In a randomized controlled study after total knee arthroplasty in 14 patients the effects of a continuous infusion of intra-articular bupivacaine were examined [ ]. The patients were randomized to three groups who received 4 ml/hour of isotonic saline, bupivacaine 0.25%, and bupivacaine 0.5%. Opioid-sparing effects and patient satisfaction were the primary observations, and serum bupivacaine was also measured in two patients who received bupivacaine 0.5%. The study was halted because of a serum bupivacaine concentration of 1.2 μg/ml in one of these patients, close to presumed toxic concentrations.
Bupivacaine-induced cardiotoxicity, notably after epidural use, is a matter of concern and controversy [ ]. The risk can be greatly reduced or eliminated by careful dosage and/or the use of lower concentrations [ ].
All studies of the cardiotoxic effects of local anesthetics on the isolated heart published from 1981 to 2001 have been reviewed [ ]. Thirteen studies were identified, all of which studied bupivacaine, either alone or compared with other local anesthetics. The general conclusions were:
Highly lipid-soluble, extensively protein-bound, highly potent local anesthetics, such as tetracaine, bupivacaine, and etidocaine, are much more cardiotoxic than less lipid-soluble, protein-bound, and potent local anesthetics, such as lidocaine and prilocaine.

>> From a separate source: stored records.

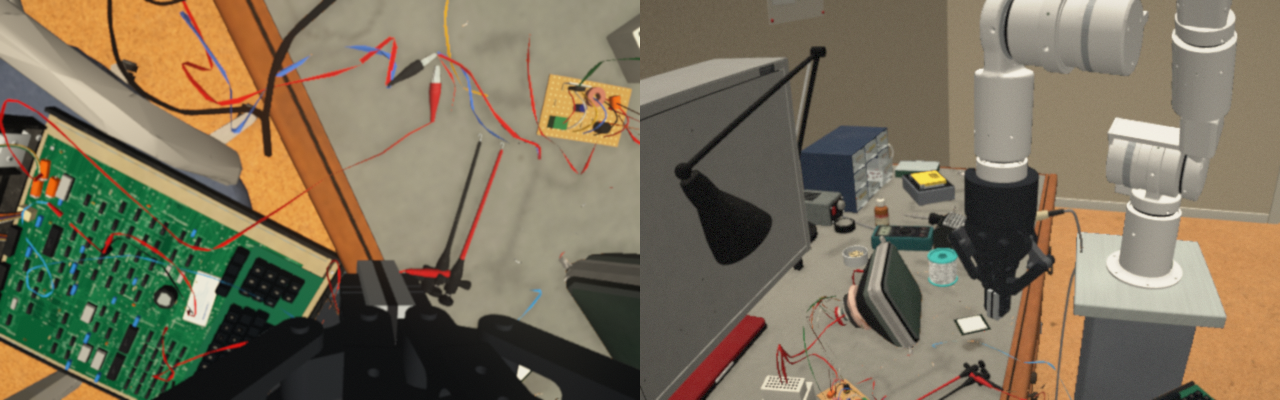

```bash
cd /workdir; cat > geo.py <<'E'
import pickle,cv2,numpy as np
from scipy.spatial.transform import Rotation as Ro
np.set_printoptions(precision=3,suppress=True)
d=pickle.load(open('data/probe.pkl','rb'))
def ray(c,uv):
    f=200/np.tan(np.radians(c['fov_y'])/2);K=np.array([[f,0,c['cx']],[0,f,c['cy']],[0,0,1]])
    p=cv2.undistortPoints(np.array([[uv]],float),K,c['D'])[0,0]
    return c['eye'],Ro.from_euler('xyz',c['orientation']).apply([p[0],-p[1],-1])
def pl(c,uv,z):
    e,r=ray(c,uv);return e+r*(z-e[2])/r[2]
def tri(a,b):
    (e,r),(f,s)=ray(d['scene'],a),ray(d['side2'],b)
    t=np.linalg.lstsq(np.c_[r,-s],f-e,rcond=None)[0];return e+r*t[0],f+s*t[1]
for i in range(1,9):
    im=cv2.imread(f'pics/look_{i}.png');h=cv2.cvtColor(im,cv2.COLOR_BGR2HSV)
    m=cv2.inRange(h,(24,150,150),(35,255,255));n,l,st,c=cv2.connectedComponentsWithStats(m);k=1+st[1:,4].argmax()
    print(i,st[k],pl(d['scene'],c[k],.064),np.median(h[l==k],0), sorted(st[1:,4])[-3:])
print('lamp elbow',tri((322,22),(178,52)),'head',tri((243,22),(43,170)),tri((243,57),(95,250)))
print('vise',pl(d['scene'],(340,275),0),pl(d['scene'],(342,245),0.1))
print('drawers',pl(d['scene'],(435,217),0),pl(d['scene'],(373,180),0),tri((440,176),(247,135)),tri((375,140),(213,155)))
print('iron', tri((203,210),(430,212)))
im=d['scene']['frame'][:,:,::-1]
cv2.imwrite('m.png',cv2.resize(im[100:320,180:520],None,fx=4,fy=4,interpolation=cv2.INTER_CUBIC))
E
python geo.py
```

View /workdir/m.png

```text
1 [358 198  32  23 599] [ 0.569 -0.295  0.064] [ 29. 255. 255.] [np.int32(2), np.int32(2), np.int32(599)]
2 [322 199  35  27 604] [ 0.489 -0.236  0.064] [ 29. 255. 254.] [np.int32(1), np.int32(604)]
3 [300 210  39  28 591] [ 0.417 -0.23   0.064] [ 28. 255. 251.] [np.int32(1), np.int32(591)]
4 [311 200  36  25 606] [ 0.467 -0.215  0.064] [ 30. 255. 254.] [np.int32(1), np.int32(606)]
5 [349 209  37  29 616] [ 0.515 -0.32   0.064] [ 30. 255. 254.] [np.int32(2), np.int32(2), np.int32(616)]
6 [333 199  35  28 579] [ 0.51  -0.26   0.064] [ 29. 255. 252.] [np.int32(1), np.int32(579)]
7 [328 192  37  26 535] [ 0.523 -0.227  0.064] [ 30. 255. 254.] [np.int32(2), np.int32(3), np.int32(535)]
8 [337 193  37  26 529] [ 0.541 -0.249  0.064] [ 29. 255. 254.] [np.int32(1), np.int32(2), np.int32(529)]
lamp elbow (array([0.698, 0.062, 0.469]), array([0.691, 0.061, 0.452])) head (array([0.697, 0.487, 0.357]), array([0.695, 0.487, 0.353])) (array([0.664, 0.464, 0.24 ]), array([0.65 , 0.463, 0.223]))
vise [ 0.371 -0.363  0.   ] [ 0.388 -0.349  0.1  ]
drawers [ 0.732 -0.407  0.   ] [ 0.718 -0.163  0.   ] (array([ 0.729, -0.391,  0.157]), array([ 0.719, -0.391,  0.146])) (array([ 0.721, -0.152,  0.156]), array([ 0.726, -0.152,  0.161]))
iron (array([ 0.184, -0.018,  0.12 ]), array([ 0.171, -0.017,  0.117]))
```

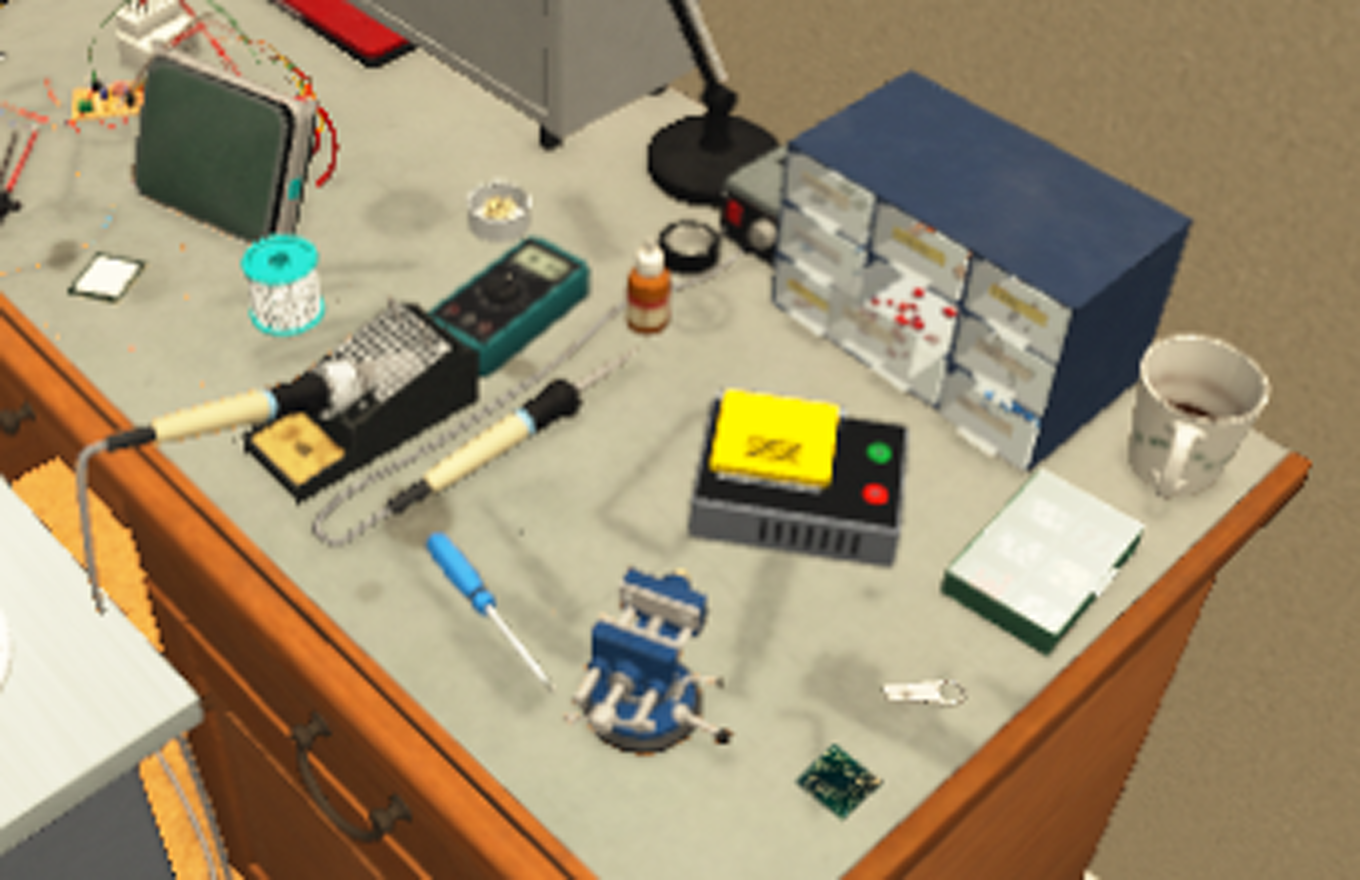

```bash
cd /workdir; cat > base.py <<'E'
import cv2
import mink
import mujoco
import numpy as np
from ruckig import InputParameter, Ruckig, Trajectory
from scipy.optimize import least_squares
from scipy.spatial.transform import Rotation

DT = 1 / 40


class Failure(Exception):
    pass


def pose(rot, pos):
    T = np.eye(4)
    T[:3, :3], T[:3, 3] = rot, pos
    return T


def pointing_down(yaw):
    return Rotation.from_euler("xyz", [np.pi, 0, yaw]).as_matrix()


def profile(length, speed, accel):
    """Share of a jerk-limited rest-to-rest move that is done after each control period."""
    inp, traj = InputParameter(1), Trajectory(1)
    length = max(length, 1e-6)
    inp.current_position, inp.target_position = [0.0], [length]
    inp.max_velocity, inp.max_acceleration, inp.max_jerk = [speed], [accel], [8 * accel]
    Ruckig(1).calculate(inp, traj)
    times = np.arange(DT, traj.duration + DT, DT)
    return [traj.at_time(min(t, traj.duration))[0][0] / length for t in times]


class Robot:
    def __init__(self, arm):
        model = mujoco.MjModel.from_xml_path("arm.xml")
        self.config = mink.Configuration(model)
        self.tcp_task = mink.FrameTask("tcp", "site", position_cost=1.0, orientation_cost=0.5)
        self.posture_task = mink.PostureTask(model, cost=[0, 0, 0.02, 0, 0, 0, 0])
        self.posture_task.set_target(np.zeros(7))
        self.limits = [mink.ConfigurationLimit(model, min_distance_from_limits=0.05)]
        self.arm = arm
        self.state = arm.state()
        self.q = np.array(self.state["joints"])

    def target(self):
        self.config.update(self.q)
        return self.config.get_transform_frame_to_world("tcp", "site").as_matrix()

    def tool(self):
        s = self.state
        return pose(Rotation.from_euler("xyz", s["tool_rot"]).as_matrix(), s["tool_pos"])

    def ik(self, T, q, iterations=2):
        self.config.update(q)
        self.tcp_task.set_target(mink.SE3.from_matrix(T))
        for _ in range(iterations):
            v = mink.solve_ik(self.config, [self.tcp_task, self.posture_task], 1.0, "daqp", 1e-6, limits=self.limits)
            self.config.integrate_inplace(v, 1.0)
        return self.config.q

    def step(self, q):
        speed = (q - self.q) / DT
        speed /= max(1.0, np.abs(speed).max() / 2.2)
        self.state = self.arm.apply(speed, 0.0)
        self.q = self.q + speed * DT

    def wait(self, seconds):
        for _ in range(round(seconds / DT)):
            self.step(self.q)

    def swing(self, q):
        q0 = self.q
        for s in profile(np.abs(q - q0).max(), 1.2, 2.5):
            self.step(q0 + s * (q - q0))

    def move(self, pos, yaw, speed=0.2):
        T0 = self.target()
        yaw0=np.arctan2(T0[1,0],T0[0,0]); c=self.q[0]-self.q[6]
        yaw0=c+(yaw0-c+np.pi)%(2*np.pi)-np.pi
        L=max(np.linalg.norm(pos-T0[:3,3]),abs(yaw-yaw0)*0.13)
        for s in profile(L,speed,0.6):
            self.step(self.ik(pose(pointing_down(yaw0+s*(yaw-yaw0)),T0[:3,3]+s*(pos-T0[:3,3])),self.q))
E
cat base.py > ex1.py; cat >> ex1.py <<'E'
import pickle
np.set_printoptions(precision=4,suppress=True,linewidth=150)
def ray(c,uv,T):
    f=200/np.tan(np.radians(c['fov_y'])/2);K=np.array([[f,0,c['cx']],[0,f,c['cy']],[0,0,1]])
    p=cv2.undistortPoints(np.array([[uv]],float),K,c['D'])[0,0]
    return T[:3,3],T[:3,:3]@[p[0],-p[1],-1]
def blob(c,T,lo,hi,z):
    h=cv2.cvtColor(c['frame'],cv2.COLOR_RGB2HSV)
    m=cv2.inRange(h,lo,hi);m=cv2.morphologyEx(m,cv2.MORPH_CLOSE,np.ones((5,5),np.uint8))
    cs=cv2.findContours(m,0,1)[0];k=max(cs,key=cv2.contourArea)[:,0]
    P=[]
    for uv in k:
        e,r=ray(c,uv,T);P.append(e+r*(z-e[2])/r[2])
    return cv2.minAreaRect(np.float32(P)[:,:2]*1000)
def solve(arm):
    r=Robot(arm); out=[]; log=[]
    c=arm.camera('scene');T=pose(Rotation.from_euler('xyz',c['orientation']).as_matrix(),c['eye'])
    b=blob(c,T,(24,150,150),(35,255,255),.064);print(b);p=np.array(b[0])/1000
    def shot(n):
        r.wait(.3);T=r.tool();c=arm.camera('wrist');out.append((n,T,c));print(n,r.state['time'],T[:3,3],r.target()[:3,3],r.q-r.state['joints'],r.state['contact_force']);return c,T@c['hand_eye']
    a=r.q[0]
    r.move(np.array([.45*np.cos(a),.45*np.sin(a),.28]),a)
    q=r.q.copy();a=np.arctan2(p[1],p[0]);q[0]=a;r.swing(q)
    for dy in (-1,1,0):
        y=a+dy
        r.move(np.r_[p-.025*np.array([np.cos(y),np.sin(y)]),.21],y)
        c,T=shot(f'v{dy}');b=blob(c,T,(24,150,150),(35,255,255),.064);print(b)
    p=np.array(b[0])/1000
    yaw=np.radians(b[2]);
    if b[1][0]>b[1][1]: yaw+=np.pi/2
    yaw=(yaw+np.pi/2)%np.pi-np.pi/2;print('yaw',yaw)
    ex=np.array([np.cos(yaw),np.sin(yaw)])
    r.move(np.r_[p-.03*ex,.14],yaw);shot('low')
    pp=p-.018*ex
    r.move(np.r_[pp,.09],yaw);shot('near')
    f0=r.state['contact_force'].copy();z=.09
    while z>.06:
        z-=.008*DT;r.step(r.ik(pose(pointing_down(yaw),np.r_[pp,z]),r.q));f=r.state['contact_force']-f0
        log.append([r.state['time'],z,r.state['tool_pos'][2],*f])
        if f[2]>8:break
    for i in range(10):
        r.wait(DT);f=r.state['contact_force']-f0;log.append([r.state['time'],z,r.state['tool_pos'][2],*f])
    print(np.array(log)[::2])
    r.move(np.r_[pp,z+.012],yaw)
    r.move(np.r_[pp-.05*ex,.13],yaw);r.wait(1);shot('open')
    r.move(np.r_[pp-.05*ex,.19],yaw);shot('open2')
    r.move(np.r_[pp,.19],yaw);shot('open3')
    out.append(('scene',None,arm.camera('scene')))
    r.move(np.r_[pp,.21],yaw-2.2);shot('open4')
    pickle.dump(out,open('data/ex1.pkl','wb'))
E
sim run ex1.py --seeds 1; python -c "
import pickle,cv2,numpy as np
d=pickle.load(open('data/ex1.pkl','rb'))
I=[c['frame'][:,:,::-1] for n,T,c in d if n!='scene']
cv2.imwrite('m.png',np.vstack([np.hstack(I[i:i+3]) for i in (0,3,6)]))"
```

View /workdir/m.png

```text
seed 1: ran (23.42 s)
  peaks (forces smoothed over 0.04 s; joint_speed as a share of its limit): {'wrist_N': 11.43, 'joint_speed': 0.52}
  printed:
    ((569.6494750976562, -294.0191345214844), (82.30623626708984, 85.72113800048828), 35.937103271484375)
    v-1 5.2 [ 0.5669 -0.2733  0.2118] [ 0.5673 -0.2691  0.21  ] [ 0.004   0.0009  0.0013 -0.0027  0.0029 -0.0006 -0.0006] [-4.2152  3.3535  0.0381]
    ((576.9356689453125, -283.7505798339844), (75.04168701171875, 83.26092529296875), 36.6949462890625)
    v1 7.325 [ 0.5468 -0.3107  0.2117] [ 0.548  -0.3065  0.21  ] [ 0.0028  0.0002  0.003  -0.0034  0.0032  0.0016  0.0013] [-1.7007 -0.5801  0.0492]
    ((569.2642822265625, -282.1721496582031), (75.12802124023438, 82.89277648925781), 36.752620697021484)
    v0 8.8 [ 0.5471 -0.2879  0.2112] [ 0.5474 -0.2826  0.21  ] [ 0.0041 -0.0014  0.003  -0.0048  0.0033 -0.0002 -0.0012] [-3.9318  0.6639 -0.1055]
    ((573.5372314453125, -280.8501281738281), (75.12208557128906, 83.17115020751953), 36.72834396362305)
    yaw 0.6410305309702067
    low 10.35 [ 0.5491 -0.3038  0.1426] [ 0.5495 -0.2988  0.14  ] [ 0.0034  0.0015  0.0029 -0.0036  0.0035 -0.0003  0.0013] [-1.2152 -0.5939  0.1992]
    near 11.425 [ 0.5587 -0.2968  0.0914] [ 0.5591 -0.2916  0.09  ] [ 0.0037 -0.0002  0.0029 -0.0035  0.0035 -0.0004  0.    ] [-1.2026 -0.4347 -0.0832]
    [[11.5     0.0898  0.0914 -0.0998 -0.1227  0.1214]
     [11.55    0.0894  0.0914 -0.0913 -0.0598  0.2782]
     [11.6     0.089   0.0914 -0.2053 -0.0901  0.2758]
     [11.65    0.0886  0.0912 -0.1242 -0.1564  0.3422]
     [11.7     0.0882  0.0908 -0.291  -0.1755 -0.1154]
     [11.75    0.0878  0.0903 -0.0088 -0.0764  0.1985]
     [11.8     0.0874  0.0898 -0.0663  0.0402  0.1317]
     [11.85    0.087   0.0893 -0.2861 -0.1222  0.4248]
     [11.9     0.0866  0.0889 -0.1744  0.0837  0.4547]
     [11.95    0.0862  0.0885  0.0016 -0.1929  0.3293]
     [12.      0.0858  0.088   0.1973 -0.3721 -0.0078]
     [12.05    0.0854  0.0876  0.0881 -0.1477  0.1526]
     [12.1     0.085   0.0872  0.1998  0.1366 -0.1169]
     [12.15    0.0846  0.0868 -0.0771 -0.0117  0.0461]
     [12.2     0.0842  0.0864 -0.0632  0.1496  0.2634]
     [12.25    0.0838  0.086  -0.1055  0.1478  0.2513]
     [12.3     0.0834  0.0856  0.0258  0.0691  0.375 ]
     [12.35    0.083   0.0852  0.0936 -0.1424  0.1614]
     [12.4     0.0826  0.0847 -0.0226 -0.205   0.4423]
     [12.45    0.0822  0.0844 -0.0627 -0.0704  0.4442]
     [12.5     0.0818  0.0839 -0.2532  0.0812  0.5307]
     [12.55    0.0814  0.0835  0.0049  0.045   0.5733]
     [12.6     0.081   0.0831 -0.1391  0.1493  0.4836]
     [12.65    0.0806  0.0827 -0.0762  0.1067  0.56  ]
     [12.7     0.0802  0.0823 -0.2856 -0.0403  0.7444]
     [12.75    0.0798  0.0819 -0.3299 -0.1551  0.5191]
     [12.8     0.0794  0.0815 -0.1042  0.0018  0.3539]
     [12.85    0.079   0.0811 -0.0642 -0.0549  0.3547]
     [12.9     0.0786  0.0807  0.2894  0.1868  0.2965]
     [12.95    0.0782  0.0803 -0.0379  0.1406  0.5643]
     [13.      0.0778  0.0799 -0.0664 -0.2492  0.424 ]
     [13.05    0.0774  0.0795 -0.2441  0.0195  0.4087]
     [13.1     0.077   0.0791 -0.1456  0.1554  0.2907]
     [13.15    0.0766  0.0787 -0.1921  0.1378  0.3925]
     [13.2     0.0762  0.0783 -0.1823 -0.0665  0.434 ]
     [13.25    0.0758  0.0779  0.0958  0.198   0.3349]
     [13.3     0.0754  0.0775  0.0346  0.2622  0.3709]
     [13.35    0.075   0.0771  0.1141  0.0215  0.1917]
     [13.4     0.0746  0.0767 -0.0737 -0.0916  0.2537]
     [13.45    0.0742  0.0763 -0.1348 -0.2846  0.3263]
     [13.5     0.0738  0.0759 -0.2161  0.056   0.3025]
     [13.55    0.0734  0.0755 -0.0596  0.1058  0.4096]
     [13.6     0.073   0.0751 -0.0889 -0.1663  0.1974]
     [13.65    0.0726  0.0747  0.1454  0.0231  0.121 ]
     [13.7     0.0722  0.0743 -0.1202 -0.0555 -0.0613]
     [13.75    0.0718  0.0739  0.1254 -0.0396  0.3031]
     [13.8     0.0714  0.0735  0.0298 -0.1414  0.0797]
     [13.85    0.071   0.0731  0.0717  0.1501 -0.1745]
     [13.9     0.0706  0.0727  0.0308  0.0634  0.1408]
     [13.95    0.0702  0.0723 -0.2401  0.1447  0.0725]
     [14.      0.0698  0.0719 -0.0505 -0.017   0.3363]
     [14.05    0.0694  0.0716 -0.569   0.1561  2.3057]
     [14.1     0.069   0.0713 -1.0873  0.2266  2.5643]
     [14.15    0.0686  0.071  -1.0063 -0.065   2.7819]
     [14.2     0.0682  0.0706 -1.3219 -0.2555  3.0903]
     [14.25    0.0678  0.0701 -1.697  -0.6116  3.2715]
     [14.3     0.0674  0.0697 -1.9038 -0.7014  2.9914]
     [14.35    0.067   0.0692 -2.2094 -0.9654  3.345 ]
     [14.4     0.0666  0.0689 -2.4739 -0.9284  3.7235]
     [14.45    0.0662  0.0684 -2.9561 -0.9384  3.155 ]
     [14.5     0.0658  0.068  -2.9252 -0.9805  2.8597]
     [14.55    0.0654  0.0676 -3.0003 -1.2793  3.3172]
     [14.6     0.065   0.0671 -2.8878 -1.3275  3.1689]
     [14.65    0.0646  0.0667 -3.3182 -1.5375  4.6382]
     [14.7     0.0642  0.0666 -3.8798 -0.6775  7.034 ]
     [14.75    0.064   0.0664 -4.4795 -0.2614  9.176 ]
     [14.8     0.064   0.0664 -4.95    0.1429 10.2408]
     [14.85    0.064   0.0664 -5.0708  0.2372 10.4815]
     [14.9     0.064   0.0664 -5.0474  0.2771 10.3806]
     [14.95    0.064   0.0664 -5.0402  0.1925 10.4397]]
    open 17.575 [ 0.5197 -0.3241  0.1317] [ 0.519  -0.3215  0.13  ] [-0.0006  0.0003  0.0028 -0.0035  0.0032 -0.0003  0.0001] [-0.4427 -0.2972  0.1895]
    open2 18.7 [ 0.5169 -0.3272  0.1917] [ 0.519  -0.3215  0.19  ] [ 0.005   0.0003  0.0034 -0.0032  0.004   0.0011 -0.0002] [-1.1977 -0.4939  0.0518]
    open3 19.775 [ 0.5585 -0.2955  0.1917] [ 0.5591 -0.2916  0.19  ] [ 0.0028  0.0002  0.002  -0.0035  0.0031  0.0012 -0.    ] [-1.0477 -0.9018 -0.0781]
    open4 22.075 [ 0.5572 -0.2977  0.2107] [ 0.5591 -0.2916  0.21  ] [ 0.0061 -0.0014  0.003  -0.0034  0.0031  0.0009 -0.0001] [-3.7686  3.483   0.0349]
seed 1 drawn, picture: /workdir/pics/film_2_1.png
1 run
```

Bupivacaine has a potent depressant effect on electrical conduction in the heart, primarily via an action on voltage-gated sodium channels that govern the initial rapid depolarization of the cardiac action potential.
The S(−) isomer of bupivacaine is less cardiotoxic than the R (+) form.
Bupivacaine predisposes the heart to re-entrant dysrhythmias.
The actions of bupivacaine on channels other than voltage-gated sodium channels probably contribute to the dose-dependent cardiotoxic effects of bupivacaine.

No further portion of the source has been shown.